2. Institutional cooperation agreements with Israeli universities or research institutes.  These agreements, concluded between international and Israeli universities, typically involve the exchange of faculty and students and, more importantly, the conduct of joint research.  Many of these schemes are sponsored and funded by the European Union (in the case of Europe), and independent and government foundations elsewhere.  For example, the five-year EU Framework programs, in which Israel has been the only non-European participant, have been crucial to the development of research at Israeli universities.  European academic activists have been campaigning for the suspension of the EU-Israel Association Agreement since 2002; under this Agreement, Israeli and European universities exchange academic staff and students and engage in other activities, mainly through the Erasmus Mundus and Tempus schemes [5].  It should be noted that Israel is in violation of the terms of this Agreement, particularly of the second article [6].
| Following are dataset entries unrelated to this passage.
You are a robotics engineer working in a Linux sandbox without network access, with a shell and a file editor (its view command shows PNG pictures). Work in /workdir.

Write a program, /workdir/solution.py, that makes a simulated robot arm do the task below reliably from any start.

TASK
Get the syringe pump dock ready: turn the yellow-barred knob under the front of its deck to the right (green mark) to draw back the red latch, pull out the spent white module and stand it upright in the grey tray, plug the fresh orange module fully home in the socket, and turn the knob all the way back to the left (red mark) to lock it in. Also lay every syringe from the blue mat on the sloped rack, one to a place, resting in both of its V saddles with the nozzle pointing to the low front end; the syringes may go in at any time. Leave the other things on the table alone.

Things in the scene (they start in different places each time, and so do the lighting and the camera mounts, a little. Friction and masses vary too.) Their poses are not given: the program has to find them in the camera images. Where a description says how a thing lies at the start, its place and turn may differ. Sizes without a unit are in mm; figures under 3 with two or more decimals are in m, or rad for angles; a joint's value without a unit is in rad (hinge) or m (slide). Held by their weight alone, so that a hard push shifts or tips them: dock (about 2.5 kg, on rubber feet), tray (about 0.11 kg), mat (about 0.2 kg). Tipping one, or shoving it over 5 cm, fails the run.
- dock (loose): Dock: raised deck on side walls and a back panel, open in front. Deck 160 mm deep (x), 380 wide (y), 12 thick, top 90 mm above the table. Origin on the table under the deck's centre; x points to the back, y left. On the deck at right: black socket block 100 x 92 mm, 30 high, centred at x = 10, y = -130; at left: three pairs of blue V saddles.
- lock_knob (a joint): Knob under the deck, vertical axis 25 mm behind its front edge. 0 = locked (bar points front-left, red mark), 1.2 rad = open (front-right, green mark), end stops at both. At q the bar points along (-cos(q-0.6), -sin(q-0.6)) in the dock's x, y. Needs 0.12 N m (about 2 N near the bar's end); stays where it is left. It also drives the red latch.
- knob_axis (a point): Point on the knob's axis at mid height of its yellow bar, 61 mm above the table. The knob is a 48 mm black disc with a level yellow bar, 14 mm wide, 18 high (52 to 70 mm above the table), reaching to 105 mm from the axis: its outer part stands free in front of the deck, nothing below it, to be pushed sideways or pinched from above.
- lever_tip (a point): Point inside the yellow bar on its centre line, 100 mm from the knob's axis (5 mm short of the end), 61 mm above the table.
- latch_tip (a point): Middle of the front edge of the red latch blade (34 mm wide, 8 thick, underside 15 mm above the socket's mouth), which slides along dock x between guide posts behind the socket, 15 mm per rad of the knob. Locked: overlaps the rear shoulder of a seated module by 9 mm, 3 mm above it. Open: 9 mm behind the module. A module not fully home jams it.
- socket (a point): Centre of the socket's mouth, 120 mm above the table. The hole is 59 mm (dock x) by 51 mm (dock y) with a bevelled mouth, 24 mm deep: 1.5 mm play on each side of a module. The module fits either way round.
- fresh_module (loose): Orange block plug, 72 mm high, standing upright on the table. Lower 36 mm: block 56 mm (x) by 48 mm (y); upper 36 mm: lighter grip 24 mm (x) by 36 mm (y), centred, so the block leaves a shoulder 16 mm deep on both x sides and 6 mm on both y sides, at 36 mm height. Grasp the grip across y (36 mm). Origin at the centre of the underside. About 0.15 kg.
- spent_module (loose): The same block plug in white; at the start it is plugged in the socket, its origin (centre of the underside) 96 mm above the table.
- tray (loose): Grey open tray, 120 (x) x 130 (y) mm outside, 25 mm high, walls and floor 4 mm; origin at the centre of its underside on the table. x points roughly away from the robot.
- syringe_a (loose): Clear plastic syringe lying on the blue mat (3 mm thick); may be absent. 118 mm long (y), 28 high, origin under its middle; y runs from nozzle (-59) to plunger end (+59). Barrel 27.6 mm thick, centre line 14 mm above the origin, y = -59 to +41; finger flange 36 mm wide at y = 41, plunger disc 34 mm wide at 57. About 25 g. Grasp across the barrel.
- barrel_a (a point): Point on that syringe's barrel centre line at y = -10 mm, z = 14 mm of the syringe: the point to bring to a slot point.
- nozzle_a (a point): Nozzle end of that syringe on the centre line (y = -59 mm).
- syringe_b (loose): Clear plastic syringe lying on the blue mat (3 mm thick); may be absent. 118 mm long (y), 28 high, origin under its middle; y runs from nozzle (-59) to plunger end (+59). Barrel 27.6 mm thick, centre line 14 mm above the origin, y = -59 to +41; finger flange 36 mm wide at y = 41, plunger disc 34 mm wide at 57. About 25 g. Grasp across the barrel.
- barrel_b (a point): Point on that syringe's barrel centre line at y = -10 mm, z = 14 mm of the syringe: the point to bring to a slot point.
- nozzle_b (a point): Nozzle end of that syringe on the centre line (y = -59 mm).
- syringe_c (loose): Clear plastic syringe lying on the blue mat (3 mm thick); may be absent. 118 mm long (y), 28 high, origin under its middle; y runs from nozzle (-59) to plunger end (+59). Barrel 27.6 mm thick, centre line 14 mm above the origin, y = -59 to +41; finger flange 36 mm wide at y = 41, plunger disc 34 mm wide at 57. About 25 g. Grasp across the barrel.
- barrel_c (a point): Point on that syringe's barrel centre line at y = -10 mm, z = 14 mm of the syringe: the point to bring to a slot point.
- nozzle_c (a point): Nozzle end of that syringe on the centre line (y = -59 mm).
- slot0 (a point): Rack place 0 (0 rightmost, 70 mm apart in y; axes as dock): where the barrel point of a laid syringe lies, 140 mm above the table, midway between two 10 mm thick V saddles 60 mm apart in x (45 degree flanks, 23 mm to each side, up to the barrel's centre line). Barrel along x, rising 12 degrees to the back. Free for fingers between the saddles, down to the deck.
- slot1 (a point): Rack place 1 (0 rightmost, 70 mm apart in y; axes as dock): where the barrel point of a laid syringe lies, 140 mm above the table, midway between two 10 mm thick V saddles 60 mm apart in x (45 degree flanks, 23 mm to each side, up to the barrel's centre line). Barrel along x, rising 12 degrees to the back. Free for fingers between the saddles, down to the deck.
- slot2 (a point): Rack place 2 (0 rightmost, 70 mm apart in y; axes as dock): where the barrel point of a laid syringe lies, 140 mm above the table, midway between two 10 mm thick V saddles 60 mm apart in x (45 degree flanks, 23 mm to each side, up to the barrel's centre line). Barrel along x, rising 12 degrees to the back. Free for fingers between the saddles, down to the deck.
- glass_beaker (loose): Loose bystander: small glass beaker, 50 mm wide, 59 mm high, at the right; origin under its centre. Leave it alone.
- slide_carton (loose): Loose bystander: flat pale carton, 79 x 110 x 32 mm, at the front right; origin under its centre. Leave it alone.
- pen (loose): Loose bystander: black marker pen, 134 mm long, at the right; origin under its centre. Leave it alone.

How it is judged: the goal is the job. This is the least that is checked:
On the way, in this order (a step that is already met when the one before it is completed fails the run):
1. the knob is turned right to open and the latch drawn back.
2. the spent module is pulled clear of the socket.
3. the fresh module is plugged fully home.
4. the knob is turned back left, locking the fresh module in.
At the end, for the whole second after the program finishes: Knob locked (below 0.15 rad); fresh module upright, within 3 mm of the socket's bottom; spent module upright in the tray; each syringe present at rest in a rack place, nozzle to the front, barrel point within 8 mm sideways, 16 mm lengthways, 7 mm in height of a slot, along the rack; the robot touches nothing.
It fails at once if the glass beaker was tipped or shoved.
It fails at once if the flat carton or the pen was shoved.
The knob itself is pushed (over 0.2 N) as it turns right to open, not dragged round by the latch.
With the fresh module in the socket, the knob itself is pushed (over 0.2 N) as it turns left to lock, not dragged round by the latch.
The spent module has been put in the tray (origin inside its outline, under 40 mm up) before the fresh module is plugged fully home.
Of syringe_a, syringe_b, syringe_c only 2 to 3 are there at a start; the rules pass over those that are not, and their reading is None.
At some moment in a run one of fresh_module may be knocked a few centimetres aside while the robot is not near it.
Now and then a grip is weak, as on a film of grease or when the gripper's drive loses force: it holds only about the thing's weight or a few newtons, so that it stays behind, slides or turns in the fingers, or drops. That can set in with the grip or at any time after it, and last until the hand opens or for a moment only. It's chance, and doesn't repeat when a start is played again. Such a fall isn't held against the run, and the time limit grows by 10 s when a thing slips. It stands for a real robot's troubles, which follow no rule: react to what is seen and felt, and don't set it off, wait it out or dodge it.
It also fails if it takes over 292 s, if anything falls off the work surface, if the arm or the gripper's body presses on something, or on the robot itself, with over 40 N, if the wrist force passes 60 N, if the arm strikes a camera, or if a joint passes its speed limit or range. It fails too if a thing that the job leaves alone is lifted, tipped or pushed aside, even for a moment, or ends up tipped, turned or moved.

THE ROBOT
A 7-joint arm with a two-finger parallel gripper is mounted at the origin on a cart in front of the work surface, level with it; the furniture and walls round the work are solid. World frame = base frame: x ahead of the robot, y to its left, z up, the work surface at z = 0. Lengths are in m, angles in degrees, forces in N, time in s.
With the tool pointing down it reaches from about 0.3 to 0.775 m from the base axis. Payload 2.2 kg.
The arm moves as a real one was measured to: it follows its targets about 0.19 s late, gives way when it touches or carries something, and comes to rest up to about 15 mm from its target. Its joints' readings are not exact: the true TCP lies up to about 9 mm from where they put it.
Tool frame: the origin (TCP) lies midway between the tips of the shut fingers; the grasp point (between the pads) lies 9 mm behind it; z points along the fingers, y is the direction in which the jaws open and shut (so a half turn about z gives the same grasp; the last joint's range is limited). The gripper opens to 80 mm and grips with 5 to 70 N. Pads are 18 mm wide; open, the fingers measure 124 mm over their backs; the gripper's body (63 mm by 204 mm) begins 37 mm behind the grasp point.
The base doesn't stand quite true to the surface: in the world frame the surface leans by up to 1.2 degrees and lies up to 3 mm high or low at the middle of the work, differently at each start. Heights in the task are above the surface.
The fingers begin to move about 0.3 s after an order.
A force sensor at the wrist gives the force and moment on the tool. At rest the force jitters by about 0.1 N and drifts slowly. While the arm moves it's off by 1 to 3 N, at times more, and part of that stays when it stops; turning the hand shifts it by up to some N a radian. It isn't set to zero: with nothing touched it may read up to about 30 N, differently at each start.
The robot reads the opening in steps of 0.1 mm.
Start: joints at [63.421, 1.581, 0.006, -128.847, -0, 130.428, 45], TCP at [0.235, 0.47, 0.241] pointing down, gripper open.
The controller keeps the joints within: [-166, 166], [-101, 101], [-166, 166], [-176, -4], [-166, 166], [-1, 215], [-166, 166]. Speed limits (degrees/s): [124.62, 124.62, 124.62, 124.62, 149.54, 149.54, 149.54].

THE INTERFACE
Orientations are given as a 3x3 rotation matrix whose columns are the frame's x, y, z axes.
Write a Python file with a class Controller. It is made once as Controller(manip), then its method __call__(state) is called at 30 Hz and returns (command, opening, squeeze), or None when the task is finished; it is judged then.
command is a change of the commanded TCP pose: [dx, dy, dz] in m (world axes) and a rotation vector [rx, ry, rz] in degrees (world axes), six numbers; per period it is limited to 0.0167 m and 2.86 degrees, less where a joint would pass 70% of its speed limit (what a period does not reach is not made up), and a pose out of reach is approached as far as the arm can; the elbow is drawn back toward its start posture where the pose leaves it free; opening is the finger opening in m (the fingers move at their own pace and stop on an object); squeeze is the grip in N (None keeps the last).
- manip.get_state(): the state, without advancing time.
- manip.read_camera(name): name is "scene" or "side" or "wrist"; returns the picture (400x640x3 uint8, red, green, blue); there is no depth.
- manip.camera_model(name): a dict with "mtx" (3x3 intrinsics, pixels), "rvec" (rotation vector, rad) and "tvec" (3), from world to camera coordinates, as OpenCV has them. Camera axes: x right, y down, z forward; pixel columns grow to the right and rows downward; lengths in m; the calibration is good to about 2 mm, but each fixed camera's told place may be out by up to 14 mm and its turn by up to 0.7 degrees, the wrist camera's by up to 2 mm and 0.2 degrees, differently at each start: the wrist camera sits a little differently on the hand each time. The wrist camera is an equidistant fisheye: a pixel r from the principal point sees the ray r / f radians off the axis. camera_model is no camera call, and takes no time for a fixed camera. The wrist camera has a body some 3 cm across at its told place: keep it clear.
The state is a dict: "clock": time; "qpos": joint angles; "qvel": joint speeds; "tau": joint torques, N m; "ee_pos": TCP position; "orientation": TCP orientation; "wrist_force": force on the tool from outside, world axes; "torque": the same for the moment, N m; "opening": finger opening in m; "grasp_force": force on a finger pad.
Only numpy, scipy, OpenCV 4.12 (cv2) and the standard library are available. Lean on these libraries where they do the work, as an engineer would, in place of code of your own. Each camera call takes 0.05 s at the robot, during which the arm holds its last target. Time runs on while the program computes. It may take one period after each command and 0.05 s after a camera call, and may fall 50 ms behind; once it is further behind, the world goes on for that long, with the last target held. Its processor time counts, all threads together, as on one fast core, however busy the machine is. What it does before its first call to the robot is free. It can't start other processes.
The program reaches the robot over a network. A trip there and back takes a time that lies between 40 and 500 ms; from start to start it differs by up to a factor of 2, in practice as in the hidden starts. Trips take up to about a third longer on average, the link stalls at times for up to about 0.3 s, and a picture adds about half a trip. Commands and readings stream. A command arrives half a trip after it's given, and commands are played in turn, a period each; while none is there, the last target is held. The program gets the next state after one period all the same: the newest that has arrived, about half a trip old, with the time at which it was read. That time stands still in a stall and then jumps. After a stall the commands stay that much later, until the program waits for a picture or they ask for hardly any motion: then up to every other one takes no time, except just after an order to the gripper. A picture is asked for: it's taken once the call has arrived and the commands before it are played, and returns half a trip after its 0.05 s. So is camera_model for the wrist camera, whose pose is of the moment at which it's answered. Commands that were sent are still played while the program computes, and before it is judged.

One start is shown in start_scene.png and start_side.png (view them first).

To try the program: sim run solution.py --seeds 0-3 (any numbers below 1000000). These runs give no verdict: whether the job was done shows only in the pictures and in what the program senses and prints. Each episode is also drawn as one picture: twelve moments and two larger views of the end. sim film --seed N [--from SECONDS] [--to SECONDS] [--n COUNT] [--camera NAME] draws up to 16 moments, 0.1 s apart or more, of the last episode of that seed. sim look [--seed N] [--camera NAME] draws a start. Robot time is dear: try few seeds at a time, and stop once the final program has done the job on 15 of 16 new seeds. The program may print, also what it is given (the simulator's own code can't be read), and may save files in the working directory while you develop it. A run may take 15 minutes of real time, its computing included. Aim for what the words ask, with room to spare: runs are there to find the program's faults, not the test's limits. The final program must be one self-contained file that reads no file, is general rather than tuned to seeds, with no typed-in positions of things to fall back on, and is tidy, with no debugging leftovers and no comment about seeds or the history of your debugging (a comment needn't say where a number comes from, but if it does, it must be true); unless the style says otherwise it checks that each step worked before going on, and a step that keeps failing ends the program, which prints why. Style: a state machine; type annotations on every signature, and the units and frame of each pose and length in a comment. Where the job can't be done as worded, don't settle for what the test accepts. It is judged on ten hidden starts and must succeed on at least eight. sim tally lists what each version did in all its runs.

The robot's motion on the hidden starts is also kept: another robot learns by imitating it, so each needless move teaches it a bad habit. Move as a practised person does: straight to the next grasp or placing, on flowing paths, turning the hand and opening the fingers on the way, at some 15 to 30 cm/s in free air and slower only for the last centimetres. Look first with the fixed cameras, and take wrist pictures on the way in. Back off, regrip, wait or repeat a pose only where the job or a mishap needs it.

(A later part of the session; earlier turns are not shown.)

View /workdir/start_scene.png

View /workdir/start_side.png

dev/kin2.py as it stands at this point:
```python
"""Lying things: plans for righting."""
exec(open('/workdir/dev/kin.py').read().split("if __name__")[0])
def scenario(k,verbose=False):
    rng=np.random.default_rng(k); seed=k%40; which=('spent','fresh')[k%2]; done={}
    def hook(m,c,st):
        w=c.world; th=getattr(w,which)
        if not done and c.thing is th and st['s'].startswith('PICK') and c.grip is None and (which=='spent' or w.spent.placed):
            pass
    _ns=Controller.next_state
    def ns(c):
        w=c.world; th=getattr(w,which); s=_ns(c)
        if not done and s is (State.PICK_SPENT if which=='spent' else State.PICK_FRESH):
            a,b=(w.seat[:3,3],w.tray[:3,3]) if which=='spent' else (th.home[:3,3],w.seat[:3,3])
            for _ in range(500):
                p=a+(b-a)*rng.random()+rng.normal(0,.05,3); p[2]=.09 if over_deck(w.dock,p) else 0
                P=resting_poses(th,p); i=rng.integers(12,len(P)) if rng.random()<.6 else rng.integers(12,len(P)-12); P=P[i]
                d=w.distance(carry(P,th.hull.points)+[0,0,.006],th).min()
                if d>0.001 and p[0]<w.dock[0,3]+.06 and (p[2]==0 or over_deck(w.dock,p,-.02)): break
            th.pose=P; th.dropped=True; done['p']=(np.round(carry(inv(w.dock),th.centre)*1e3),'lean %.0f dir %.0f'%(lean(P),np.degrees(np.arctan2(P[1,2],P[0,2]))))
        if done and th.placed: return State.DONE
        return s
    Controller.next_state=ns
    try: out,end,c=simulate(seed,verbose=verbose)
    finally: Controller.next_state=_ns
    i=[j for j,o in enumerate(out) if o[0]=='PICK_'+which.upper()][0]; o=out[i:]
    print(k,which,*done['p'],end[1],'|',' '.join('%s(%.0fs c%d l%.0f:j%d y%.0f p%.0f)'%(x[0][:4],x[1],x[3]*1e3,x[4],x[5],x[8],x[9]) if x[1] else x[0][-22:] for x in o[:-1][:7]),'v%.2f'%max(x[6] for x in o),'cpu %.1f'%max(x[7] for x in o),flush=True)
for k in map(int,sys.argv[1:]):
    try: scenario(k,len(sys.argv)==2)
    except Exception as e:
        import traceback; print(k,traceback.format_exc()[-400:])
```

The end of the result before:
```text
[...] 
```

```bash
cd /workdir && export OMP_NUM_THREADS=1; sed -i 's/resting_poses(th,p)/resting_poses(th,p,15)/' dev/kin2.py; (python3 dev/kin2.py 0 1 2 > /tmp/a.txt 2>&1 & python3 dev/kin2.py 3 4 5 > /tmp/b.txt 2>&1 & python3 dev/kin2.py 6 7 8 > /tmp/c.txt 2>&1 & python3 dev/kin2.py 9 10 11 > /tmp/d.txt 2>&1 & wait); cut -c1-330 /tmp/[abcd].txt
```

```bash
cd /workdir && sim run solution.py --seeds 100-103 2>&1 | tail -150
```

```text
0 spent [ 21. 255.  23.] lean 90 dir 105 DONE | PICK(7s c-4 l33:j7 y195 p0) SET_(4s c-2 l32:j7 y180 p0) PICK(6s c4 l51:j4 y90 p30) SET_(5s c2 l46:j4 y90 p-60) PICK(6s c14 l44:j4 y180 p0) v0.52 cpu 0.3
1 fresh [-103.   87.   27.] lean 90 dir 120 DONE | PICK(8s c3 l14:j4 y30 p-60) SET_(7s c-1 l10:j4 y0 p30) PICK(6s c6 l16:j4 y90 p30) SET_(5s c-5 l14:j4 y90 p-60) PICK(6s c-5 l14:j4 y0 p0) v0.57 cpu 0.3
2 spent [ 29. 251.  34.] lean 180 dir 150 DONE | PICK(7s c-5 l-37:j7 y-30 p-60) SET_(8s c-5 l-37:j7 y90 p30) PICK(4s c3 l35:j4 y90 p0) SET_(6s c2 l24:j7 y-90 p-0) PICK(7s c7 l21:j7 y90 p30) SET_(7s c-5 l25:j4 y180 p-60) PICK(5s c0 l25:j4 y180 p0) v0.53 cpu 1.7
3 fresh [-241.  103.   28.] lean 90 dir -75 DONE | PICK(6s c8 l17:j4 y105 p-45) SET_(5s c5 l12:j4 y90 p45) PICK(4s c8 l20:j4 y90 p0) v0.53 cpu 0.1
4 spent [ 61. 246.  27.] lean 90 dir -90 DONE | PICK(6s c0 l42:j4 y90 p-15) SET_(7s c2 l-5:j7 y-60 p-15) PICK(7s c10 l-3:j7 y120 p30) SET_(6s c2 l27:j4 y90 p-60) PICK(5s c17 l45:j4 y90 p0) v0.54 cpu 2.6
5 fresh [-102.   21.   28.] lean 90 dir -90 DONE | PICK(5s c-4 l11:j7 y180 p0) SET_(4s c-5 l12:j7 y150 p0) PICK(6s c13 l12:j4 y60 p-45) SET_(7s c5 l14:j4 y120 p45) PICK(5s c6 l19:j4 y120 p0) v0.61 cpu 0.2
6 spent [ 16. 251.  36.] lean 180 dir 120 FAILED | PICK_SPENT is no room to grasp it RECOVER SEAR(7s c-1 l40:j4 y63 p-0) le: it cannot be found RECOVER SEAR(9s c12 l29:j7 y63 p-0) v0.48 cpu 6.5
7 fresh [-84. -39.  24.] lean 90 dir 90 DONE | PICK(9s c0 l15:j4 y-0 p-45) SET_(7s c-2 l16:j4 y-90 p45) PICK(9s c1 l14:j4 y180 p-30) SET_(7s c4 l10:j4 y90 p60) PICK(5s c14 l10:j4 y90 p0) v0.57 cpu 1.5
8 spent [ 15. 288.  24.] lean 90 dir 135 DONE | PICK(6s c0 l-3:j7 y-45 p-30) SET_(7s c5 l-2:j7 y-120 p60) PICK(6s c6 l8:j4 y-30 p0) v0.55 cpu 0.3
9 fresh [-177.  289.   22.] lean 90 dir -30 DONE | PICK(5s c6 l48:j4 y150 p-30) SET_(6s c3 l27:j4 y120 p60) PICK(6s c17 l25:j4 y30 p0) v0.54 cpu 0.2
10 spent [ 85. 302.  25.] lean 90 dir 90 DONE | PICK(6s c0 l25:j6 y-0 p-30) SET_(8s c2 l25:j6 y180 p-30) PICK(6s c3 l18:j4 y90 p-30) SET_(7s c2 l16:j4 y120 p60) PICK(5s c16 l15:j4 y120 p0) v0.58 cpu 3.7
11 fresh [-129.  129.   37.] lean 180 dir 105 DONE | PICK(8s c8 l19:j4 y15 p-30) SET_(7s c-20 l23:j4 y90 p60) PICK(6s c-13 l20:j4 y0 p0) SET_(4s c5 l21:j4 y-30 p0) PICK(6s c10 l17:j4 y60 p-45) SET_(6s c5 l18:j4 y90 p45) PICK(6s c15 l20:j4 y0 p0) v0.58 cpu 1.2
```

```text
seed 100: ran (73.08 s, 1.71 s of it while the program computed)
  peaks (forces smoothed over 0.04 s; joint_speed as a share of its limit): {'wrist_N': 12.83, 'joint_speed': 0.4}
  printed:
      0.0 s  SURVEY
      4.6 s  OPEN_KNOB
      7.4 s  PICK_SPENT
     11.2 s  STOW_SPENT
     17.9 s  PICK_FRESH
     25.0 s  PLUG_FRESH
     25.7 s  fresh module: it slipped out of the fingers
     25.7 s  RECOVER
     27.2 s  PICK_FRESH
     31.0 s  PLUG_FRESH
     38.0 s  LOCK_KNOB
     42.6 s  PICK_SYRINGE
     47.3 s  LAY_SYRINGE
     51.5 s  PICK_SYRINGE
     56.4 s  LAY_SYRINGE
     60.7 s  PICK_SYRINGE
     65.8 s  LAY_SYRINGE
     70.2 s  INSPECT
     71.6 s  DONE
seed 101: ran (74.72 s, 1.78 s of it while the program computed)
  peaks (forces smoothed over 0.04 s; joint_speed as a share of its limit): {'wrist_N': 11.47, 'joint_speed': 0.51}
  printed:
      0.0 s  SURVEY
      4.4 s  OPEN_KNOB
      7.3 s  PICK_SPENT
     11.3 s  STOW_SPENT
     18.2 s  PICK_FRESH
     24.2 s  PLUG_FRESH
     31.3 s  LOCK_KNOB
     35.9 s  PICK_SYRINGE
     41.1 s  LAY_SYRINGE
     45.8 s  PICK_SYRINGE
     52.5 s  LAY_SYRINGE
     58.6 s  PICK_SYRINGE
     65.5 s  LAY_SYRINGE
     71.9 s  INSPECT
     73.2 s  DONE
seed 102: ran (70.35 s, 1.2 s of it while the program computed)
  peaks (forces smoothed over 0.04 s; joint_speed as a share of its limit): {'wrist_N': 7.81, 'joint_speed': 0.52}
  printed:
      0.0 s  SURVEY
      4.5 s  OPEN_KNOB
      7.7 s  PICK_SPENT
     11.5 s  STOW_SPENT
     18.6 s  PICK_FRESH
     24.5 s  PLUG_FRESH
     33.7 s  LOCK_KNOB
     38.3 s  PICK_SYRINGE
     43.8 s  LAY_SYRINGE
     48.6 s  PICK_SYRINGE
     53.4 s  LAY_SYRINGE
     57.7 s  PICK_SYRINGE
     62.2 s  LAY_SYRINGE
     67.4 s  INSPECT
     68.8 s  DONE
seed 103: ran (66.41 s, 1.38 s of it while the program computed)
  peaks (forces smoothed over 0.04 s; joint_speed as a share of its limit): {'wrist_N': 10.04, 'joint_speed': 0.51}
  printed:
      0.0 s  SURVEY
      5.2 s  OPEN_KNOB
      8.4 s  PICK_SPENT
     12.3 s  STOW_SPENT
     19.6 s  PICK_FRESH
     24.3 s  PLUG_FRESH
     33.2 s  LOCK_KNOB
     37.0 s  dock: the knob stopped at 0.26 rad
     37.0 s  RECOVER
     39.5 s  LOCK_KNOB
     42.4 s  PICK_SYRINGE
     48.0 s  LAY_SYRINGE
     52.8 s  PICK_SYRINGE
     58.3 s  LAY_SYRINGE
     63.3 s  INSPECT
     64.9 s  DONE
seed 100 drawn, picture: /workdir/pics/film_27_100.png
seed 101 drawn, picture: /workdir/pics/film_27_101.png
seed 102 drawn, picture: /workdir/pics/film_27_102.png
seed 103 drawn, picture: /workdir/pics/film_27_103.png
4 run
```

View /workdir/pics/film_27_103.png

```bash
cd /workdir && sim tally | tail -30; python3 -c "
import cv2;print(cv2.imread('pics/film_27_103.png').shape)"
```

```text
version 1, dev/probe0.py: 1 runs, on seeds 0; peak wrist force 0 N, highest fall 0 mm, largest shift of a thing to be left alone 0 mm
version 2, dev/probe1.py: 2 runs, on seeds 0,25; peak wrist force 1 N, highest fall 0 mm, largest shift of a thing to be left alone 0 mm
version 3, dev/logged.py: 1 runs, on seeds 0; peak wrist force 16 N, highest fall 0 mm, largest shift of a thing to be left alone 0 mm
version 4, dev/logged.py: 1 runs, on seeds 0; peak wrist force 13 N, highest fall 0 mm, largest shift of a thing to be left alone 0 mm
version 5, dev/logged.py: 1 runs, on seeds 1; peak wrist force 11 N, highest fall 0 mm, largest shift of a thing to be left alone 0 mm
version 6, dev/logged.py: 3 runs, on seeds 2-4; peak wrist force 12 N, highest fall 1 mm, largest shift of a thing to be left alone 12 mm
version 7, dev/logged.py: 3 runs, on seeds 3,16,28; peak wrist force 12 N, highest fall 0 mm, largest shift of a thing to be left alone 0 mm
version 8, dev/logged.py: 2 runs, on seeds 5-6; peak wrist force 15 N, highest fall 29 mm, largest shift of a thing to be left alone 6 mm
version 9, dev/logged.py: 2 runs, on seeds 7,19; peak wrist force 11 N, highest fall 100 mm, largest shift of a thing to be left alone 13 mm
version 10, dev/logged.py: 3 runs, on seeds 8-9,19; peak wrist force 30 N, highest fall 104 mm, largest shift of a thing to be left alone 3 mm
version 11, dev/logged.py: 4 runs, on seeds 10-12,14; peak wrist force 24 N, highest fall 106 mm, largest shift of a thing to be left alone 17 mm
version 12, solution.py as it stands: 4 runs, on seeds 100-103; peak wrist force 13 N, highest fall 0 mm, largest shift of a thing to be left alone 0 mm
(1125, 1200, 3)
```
3. Study abroad schemes in Israel for international students. These programs are usually housed at Israeli universities and are part of the Israeli propaganda effort, designed to give international students a “positive experience” of Israel.  Publicity and recruitment for these schemes are organized through students’ affairs offices or academic departments (such as Middle East and international studies centers) at universities abroad.
4. Addresses and talks at international venues by official representatives of Israeli academic institutions such as presidents and rectors.

5. Special honors or recognition granted to official representatives of Israeli academic institutions (such as the bestowal of honorary degrees and other awards) or to Israeli academic or research institutions. Such institutions and their official representatives are complicit and as such should be denied this recognition.

6. Palestinian/Arab-Israeli collaborative research projects or events, especially those funded by the various EU and international grant-giving bodies.  It is widely known that the easiest route to securing a research grant for a Palestinian academic is to apply with an Israeli partner.  This is a case of politically motivated research par excellence, and contributes to enhancing the legitimacy of Israeli institutions as centers of excellence instead of directly and independently strengthening the research capacity of Palestinian institutions. The argument that “science is above politics” is often used to justify such collaborations.  In PACBI’s view, no normal collaboration between the institutions of the oppressor and the oppressed, or indeed between the academics of the oppressor and oppressed can be possible while the structures of domination remain in place.  In fact, such projects do nothing to challenge the status quo and contribute to its endurance.  As an example, Palestinian/Arab-Israeli research efforts in the field of water and environment take as given the apartheid reality; tackling Palestinian/Arab and Israeli water and environmental “problems” as commensurate, without recognizing the apartheid reality, only contributes to the continuation of that reality.

As in the cultural field, events and projects (such as those involving educators, psychologists, or historians) involving Palestinians and/or Arabs and Israelis that promote “balance” between the “two sides” in presenting their respective narratives or “traumas,” as if on par, or are otherwise based on the false premise that the colonizers and the colonized, the oppressors and the oppressed, are equally responsible for the “conflict,” are intentionally deceptive, intellectually dishonest and morally reprehensible.  Such events and projects, often seeking to encourage dialogue or “reconciliation between the two sides” without addressing the requirements of justice, promote the normalization and perpetuation of oppression and injustice.  All such events and projects that bring Palestinians and/or Arabs and Israelis together, unless based on unambiguous recognition of Palestinian rights and framed within the explicit context of opposition to occupation and other forms of Israeli oppression of the Palestinians, are strong candidates for boycott.  Other factors that PACBI takes into consideration in evaluating such events and projects are the sources of funding, the design of the project or event, the objectives of the sponsoring organization(s), the participants, and similar relevant factors.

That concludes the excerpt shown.